Leighanna 2007-01-15 . chapter 1
This is poem has great imagery, and voice. During your end author's note be careful with your spelling (I do it a lot too :]) I hope you post something else soon. I'd love to see more. Also: you say you have no true poetry format, but this has it's own rhythm. Find it again and you'll be able to write whenever you want at any time of the day. Keep up the good work!
Nemonus 2007-01-15 . chapter 1
Watch typos: Multiple times you say "angle" instead of 'angel'.

Not bad poetry. It is succint in its theme; but the very succictness is some times too simple for this to be good yet. It's too clean, blemishless in imagery, for an intense subject.

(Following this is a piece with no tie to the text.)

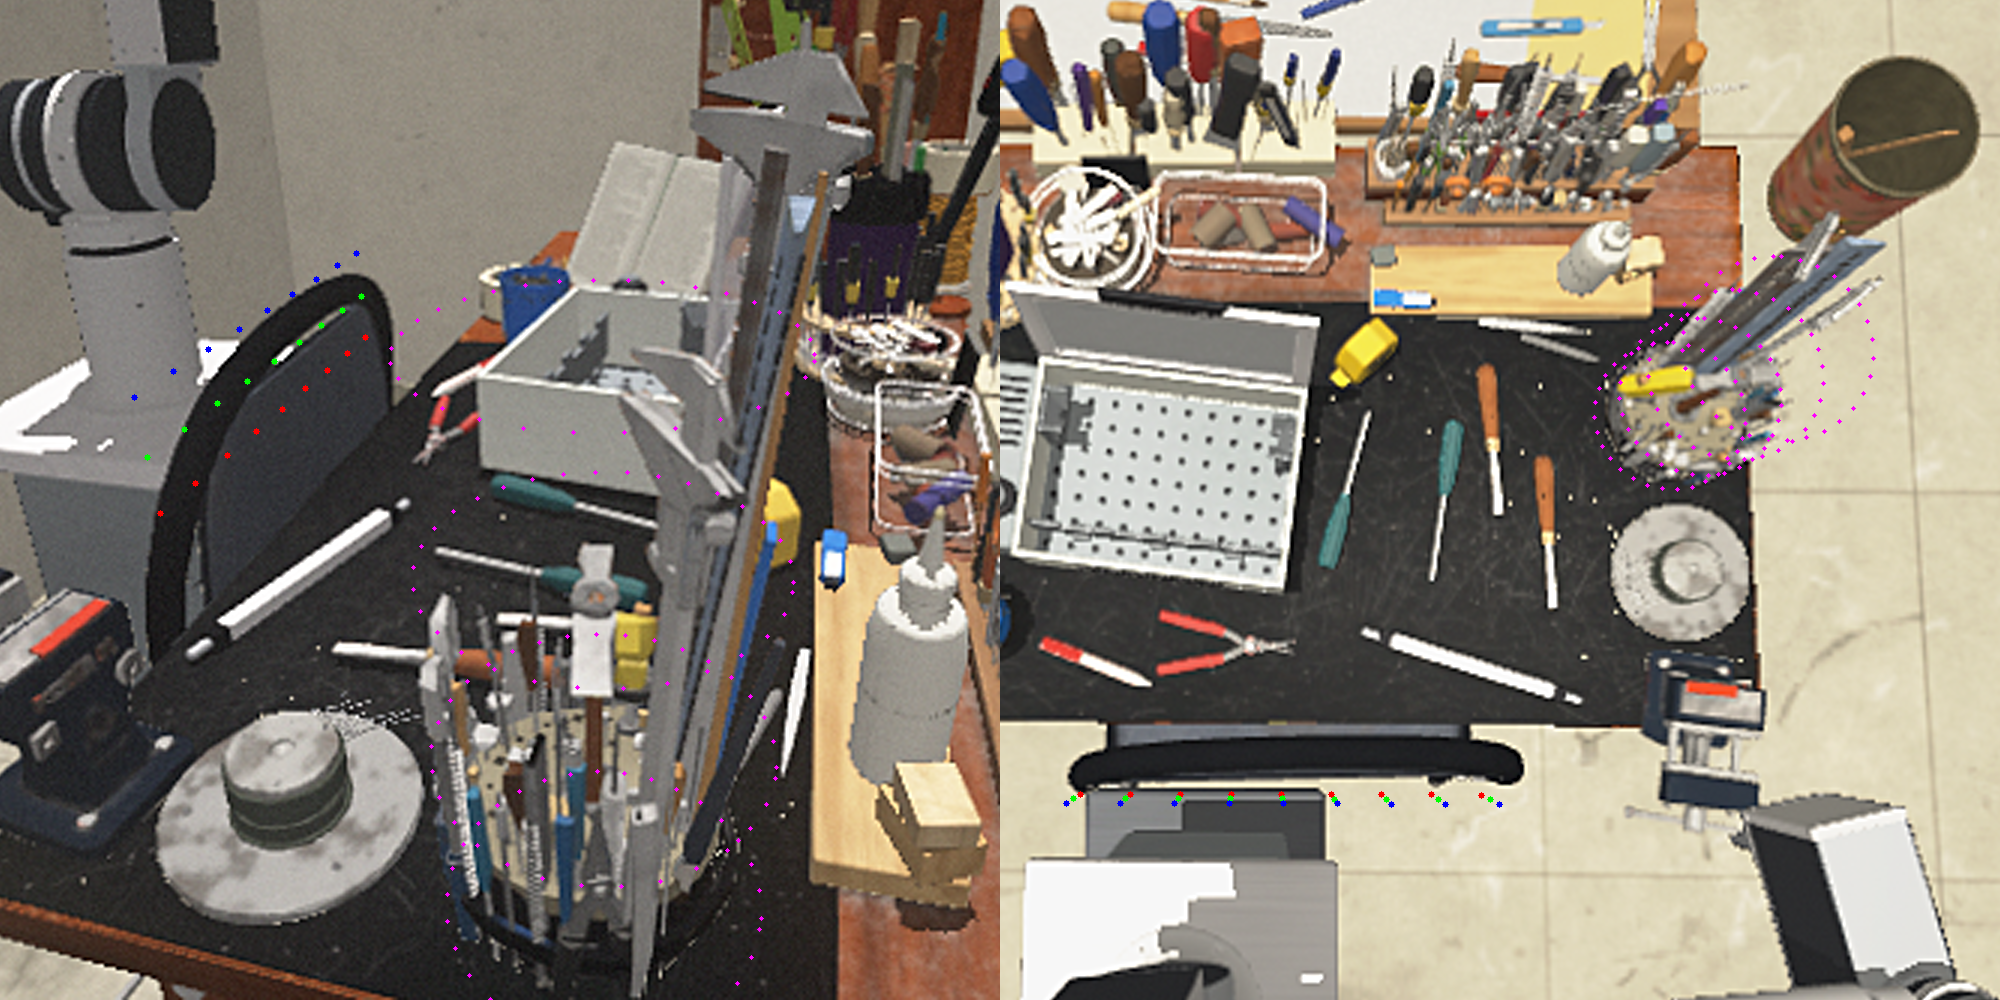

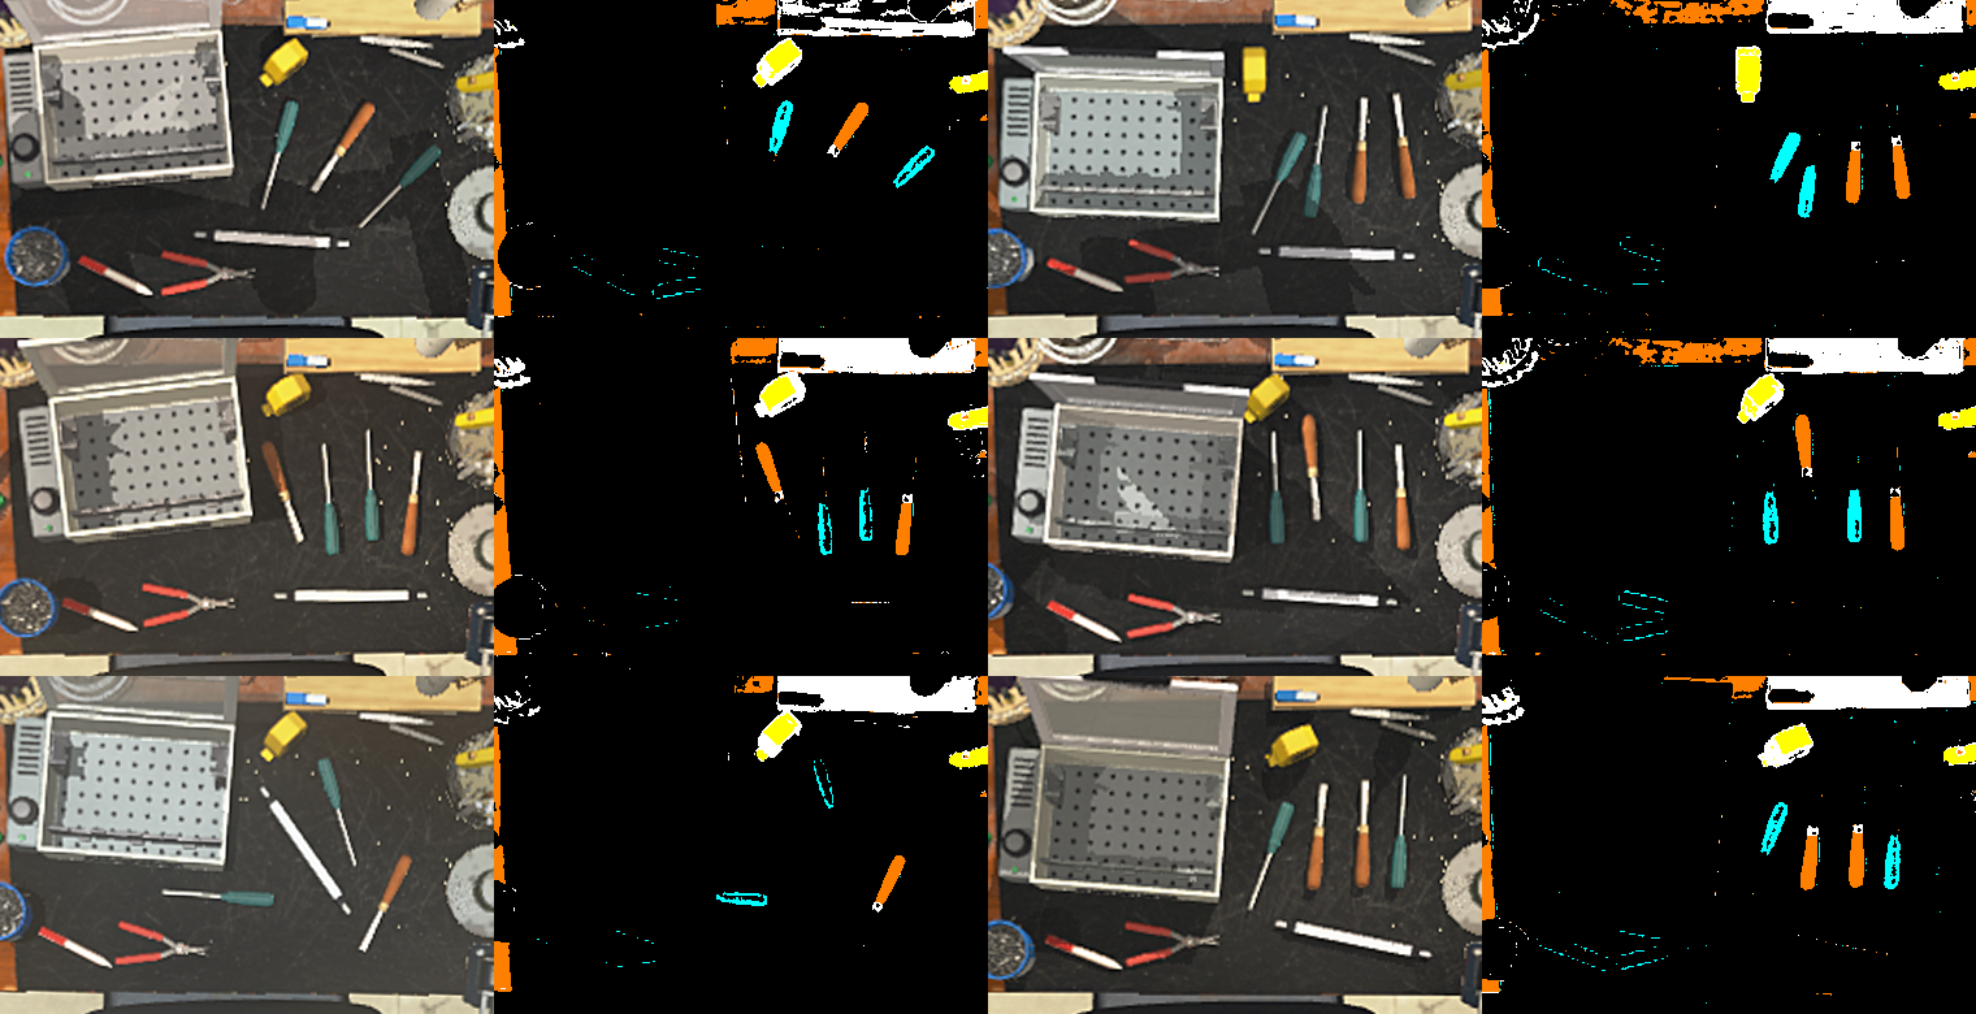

"In yet he’s not pure evil." 'In yet'? Do something to clarify this; I'd get rid of the 'In'.

"Darkness flowing through his veins" is rather cliché. If you think of something different or more specific to say what evil the angel is trying to be rid of, it will also lend to his characterization.

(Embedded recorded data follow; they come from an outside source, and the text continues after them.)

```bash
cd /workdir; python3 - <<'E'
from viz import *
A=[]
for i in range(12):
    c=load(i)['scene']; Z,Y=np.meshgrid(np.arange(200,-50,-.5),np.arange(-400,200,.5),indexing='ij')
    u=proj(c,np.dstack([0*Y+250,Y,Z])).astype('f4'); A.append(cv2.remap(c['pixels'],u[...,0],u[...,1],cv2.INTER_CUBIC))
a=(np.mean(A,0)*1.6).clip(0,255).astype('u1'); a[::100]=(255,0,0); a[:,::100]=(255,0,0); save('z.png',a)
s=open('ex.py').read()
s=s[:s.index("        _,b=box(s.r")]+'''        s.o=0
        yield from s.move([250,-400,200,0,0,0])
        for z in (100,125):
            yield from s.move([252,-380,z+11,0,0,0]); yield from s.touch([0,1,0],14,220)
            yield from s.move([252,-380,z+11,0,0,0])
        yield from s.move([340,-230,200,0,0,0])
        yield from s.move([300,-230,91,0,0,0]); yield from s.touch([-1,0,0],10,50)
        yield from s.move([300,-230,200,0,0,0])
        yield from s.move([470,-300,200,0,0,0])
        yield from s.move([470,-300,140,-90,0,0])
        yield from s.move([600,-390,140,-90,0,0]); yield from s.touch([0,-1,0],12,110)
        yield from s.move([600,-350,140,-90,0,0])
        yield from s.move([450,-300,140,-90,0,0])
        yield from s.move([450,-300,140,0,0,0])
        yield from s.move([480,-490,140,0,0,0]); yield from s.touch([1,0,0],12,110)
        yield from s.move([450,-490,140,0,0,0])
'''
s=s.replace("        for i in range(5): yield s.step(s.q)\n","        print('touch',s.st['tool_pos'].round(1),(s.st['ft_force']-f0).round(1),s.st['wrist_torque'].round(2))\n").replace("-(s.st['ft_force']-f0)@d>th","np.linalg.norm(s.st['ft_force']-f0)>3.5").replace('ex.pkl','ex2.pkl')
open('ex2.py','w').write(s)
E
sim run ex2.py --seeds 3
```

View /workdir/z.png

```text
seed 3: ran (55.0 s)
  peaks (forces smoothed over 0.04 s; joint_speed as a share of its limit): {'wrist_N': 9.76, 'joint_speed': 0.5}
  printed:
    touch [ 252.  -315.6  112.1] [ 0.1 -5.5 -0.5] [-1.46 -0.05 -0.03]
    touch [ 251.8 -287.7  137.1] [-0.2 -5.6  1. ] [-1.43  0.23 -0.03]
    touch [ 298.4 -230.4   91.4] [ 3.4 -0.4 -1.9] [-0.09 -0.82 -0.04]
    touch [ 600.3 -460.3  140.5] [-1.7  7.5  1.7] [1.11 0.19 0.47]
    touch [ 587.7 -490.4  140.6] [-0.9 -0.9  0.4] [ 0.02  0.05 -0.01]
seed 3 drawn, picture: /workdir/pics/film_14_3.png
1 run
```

The third stanza is good for impact.

" Hush little one don’t worry" sounds like it needs a comma between "one" and "don't". That and the last line lend a nice uplift of hope to this. The emotion is there--work on getting the words to be more creative.
DarkWolfSpirit 2007-01-14 . chapter 1
yay. you posted something before i did. good job. i can't wait for more poetry.
aridelaine 2007-01-14 . chapter 1
when writing poetry it is not a necessary to use a particular format. I personal rarely if ever do. Keep writing and posting because I like where this is going.